As previously reported, we identified the following material weaknesses, which continue to exist as of December 31, 2023.
We did not maintain appropriately designed entity-level controls impacting the (1) control environment, (2) risk assessment procedures, (3) control activities, (4) information and communication, and (5) monitoring activities to prevent or detect material misstatements to the financial statements and assess whether the components of internal control were present and functioning properly. These deficiencies were primarily attributed to an insufficient number of qualified resources to support and provide proper oversight and accountability over the performance of controls.
These entity-level material weaknesses resulted in the following specific material weaknesses:
•Information Technology (IT) General Controls - We did not design and maintain effective information technology general controls over logical access, program change management, and segregation of duties for key IT systems. As a result, certain business process controls that are dependent upon information from these systems were also not effective. Additionally, we did not design and maintain effective controls over the implementation of new IT systems.
•Financial Reporting - We did not properly design or maintain effective controls over the financial reporting process to enable timely reporting of complete and accurate financial information. We did not design and implement certain review controls with a sufficient precision to prevent or detect a material misstatement, did not consistently perform
sufficient review of journal entries, or consistently retain adequate supporting documentation for financial statement balances and the related footnote disclosures. Additionally, we did not design and maintain effective controls over certain non-routine transactions or significant management estimates, including the review of underlying data and assumptions for completeness and accuracy.
Remediation Activities
In response to these material weaknesses, with oversight from the Audit Committee of the Board of Directors, we have continued to implement measures to improve our internal control structure.
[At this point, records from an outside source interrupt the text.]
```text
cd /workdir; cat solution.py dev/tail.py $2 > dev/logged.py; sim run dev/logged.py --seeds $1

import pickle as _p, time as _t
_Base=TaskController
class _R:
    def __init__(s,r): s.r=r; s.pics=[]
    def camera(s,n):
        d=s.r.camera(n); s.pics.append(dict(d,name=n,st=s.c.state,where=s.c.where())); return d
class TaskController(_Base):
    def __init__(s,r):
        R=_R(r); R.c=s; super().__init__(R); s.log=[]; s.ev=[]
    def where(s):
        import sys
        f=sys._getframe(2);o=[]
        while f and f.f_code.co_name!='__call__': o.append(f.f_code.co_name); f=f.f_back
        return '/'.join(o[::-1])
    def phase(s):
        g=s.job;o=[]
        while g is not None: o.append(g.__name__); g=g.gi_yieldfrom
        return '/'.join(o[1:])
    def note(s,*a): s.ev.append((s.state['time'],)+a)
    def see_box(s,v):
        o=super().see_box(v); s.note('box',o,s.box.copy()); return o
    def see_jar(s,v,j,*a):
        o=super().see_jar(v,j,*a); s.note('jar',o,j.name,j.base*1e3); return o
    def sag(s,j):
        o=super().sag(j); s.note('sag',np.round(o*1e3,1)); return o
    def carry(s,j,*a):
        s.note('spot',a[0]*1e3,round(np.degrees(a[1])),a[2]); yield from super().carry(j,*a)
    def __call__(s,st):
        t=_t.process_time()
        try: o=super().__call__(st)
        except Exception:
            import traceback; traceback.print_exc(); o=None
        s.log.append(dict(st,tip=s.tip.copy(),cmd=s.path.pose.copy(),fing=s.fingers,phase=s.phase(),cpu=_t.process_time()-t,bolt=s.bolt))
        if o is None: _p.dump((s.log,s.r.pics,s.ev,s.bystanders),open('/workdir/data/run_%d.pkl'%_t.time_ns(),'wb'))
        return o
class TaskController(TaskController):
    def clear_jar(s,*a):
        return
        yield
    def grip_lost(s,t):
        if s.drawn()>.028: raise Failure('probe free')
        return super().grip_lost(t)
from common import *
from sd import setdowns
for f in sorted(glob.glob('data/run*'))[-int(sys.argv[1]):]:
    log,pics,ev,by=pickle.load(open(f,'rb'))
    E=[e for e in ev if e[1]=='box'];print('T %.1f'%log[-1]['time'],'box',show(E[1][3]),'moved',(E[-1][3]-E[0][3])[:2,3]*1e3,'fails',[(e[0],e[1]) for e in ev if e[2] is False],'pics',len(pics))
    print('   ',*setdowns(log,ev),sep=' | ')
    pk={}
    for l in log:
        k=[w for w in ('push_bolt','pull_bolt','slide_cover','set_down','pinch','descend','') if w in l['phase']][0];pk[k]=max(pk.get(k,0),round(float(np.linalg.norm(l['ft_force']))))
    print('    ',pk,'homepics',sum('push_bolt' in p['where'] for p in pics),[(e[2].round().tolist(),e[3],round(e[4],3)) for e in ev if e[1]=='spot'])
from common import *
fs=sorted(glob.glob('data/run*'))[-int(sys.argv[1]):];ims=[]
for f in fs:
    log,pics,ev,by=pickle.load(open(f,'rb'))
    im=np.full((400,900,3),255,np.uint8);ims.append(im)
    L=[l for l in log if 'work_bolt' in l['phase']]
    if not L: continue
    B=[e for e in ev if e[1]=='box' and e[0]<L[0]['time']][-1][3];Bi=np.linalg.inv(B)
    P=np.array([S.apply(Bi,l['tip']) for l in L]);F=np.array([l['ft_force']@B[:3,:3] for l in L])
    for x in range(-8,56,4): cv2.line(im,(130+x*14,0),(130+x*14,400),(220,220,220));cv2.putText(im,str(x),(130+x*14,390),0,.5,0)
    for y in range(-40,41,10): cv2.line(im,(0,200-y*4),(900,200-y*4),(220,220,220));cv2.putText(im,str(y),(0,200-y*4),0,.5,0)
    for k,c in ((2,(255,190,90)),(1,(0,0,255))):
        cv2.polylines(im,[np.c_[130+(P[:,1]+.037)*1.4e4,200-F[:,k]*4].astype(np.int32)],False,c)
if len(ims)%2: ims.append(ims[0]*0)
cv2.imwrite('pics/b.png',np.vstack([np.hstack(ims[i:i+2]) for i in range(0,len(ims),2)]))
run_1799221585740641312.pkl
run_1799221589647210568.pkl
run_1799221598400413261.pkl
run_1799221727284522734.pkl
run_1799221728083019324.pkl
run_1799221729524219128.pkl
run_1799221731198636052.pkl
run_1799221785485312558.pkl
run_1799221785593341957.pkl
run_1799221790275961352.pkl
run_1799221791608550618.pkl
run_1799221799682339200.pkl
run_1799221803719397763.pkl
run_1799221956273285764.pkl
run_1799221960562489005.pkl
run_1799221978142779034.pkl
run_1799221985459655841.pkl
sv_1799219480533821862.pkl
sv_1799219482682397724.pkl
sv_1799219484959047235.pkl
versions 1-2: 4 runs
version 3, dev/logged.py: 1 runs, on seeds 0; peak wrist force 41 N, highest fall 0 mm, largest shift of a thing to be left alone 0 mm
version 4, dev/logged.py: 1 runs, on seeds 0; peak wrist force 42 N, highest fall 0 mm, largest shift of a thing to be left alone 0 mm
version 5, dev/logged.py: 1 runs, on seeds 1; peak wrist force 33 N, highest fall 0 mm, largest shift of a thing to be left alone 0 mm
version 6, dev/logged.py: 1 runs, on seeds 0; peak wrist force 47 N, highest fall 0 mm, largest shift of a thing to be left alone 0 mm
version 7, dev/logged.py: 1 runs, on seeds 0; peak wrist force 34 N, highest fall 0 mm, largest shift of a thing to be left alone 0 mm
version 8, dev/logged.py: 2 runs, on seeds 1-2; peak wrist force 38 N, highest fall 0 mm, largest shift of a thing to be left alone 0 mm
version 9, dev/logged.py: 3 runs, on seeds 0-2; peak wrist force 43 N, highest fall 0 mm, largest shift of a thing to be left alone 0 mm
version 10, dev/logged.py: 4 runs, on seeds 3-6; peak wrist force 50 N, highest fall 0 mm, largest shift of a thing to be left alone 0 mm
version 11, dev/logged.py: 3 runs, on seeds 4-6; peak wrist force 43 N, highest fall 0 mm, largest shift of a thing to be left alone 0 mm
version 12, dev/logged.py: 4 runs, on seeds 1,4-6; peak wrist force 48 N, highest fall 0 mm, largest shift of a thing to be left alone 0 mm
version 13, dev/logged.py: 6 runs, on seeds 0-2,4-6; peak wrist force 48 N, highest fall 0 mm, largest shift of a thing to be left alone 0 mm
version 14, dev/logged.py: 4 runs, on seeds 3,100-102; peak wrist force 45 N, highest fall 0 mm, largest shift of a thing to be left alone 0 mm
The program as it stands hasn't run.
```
Specifically, we have:
•Hired additional finance and accounting personnel and also provided training in key financial reporting and internal control areas;
•Designed and implemented new entity-level controls (“ELCs”) with greater alignment to the COSO 2013 Internal Controls Framework;
•Established requirements over documentation and retention of appropriate evidence to support the operation of ELCs, business process controls, IT general controls;
•Enhanced the structure, governance, and communication over related party transactions;
•Designed and implemented enhanced review procedures over technical accounting memos for non-routine transactions and complex accounting matters;
•Implemented new enterprise finance and human capital system and evaluated technology alternatives to initiate a change from our legacy inventory and distribution system to better ensure data accuracy, completeness, and continued progress towards an improved operational and control environment;
•Designed and implemented uniform controls across all distribution centers and improved processes around our inventory cycle counts and year-end inventory count procedures;
•Designed and implemented controls over stock compensation, corporate tax, and year-end financial reporting procedures with enhanced precision and control attributes; and,
•Designed and implemented an enhanced control testing program throughout the period to evaluate our system of internal control to determine whether components of the internal control were present and functioning properly in a more timely manner.
We are committed to ensuring that our internal controls over financial reporting are designed and operating effectively. We believe the efforts taken to date and certain measures that are in progress will improve the effectiveness of our internal controls over financial reporting and mitigate risks of material misstatement. We are still in the process of implementing these steps and cannot assure investors that these measures will significantly improve or remediate the material weaknesses described above. Additionally, while we believe these efforts will improve our internal control environment, our remediation is still in progress and subject to ongoing testing of the design and operating effectiveness over a sufficient period of time in order to effectively remediate these material weaknesses.
The effectiveness of our internal control over financial reporting as of December 31, 2023 has been audited by BDO USA, P.C., an independent registered public accounting firm, as stated in their attestation report, which is included in Part II, Item 8 of this Form 10-K.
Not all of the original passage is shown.